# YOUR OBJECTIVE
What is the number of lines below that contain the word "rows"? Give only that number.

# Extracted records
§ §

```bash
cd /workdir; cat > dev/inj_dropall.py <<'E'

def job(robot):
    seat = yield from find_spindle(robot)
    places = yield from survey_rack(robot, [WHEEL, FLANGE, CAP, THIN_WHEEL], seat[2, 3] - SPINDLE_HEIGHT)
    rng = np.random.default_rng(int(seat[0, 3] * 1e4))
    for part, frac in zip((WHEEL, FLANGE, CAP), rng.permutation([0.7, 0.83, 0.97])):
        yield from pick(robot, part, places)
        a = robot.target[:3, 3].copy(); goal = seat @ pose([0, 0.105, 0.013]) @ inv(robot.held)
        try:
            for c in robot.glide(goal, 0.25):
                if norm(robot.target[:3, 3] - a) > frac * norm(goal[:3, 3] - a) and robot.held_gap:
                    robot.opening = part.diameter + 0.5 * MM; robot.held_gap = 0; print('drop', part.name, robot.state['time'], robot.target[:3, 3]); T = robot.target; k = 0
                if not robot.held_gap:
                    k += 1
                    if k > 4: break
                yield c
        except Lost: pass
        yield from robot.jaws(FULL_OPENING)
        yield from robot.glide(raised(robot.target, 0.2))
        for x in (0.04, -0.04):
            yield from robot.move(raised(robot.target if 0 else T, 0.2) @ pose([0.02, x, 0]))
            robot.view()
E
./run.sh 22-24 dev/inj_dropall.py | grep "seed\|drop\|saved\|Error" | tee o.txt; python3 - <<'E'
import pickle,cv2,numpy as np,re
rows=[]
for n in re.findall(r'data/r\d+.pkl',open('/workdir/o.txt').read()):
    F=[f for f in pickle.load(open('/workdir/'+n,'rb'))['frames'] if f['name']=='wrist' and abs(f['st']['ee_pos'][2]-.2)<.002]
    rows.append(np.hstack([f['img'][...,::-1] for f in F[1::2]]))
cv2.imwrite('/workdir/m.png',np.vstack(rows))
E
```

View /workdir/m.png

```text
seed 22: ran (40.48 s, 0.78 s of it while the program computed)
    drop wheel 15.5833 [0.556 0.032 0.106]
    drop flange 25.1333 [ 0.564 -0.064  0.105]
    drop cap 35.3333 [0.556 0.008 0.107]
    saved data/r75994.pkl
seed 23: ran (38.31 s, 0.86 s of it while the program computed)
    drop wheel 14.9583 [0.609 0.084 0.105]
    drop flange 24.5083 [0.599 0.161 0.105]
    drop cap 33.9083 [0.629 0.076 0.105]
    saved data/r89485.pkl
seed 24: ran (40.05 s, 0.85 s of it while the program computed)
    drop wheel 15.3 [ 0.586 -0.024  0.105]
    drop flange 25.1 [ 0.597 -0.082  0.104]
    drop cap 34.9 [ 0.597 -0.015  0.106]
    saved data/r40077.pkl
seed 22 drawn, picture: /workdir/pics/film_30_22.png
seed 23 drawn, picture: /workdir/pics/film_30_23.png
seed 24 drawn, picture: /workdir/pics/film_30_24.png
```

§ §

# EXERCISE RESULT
3